Punt twee: verkeersveiligheid. Dat komt in de eisenlijsten van WOinActie of UUinActie totaal niet naar voren, terwijl de bestaande medezeggenschap zich daar al lange tijd hard voor maakt. Schippers stelt in algemene zin dat ‘de medezeggenschap steeds het standpunt heeft ingenomen dat je niet wilt dat een bestuurder na een dag vol vergaderingen vermoeid in de auto stapt en vervolgens tegen een boom aan rijdt’. Ik eis dat UU in Actie dit standpunt in haar programma opneemt én uitbreidt: het is wat mij betreft ook volstrekt onacceptabel als vermoeide schoonmakers, docenten, IT’ers, promovendi of chauffeurs na een dag hard werken tegen een boom aan rijden. Als je er goed over nadenkt, is het met de huidige werkdruk verbazingwekkend dat er langs de Utrechtse wegen überhaupt nog bomen staan waar geen universitaire medewerkers tegenaan zijn gebotst.

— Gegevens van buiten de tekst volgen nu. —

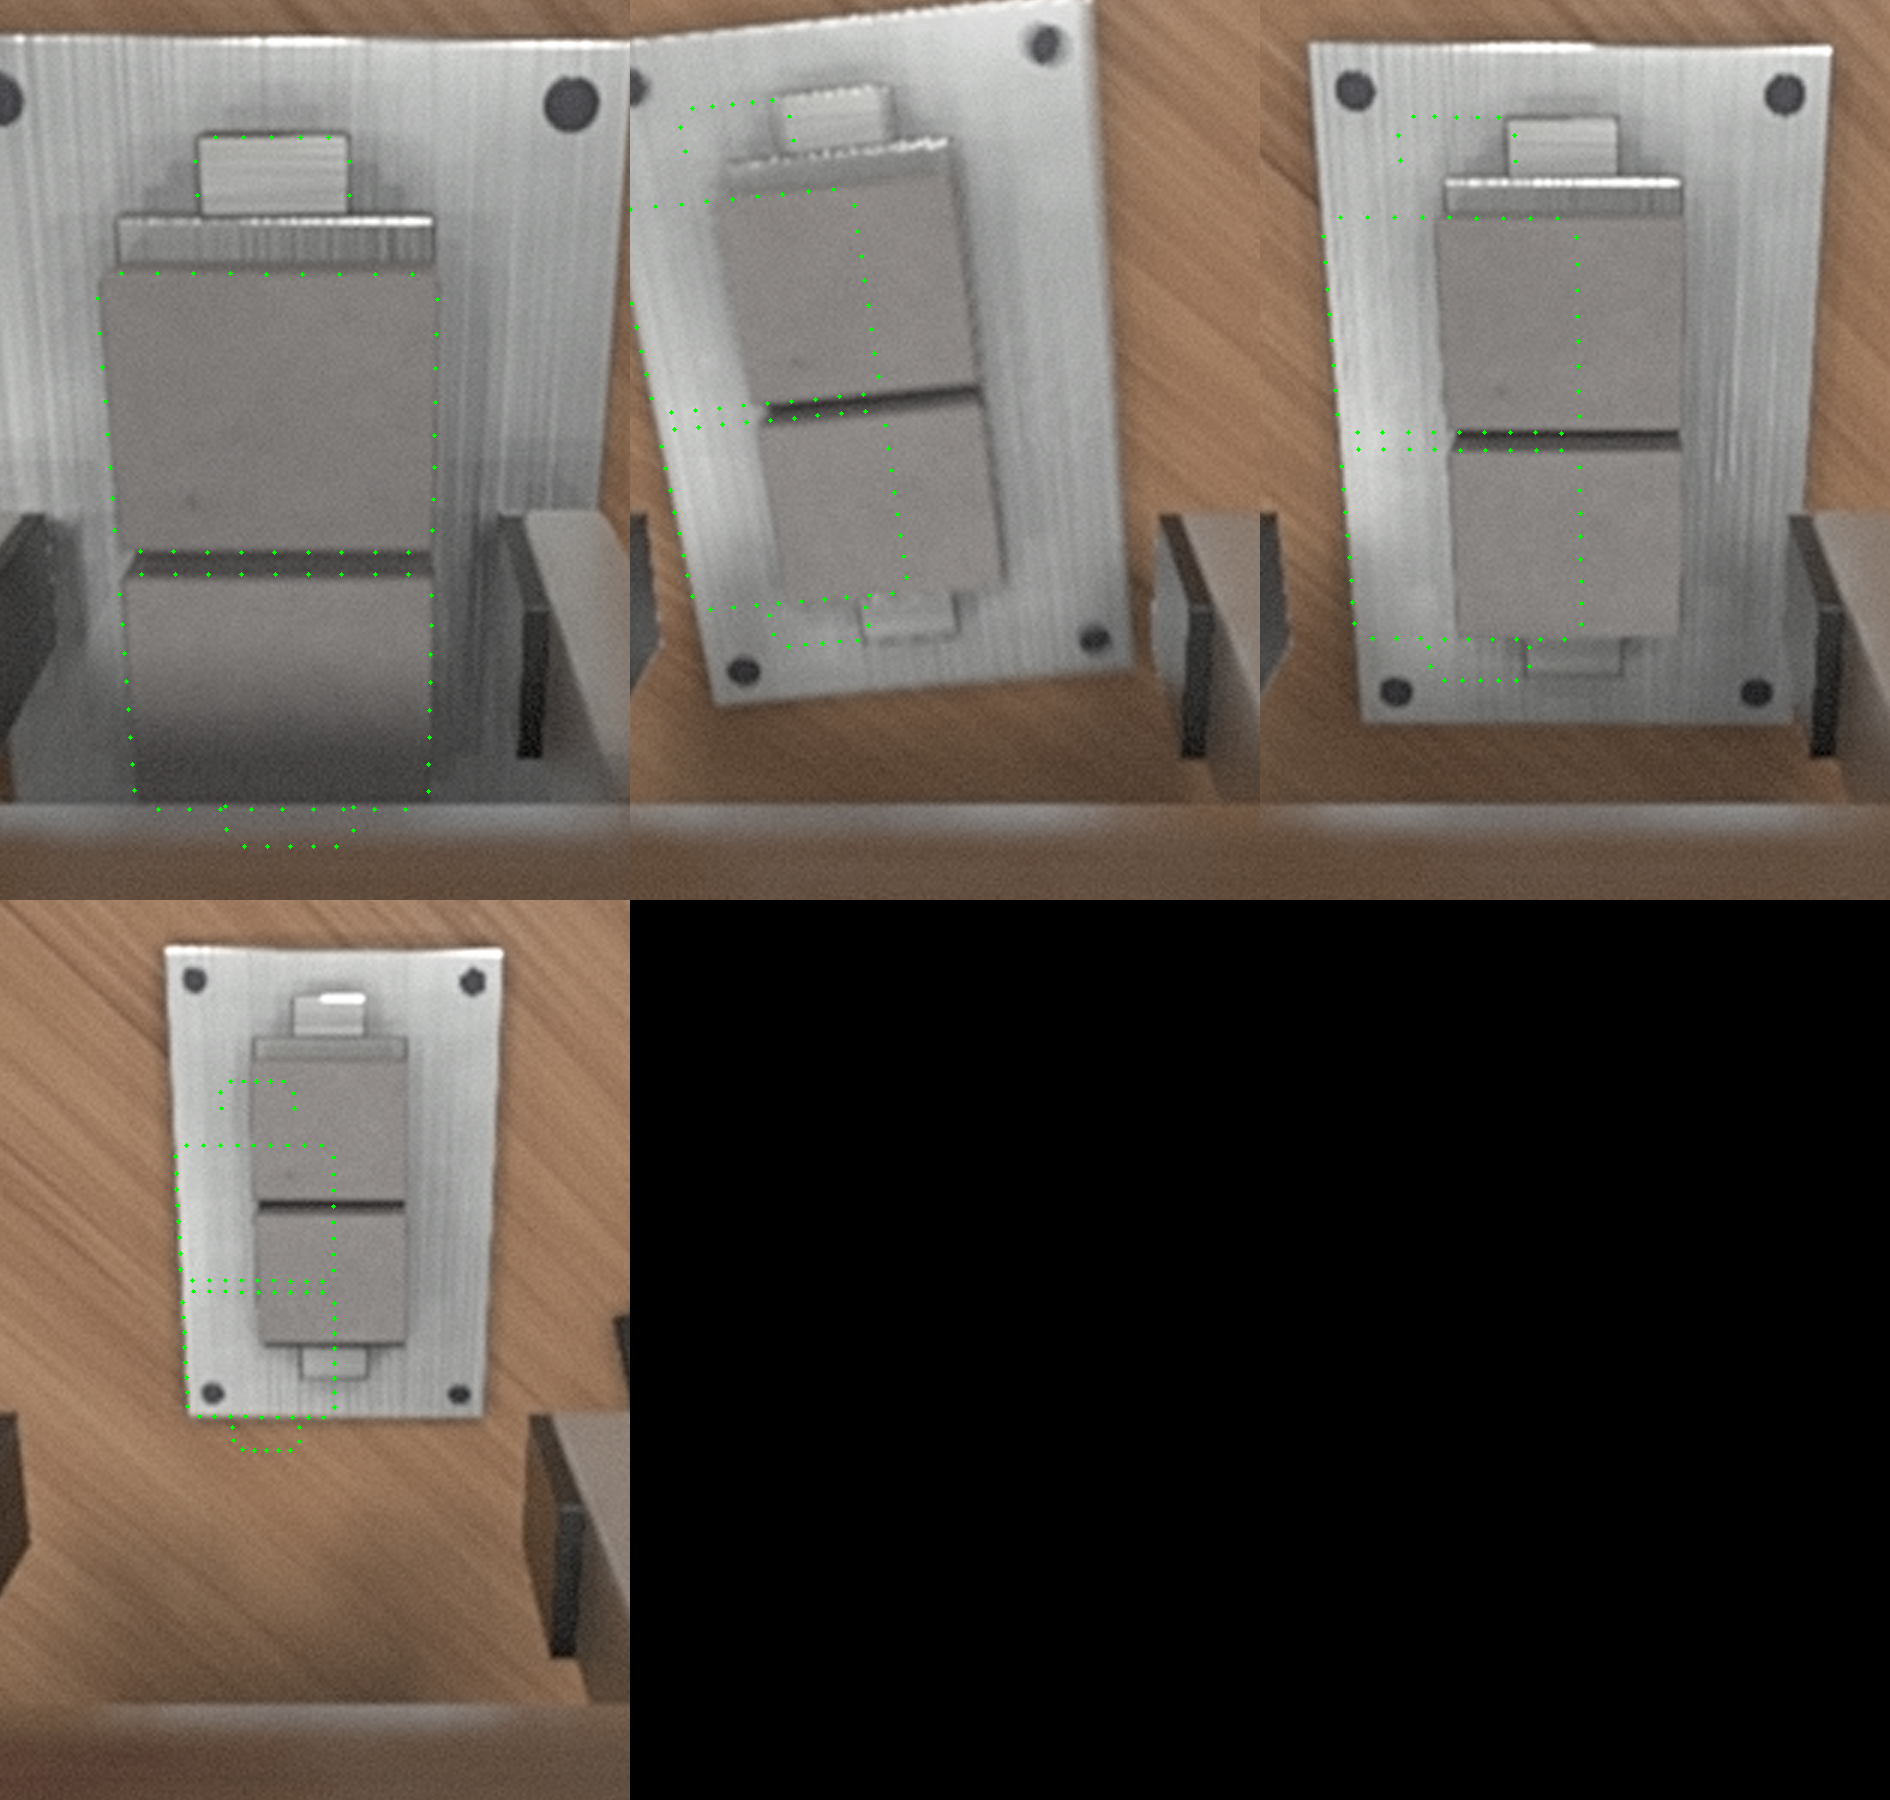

Tot slot: zijn de figuren achter UUinActie eigenlijk wel te vertrouwen? Er zijn namelijk nogal wat Belgen of mensen met een Belgische connectie aan verbonden, en ik weet niet of zij wel in staat zijn tot verantwoord declareren. Ik ben het met Schippers eens, ‘dat we ons hier in Nederland grosso modo netjes en sober gedragen’, als het om declaraties gaat. Maar met die zuiderse smulpapen weet ik het zo net nog niet. Aan de Belgische universiteiten is immers zelfs iedere postdoc – en ik spreek uit ervaring – vanaf de noen eerst uren zoet met het verorberen van copieuze spijzen en exquise wijnen, om daarna de rest van de werkdag te spenderen aan het invullen van de bijbehorende declaratieformulieren, alvorens zich naar huis te laten chauffeuren. En dat soort toestanden, dat moet je hier niet willen.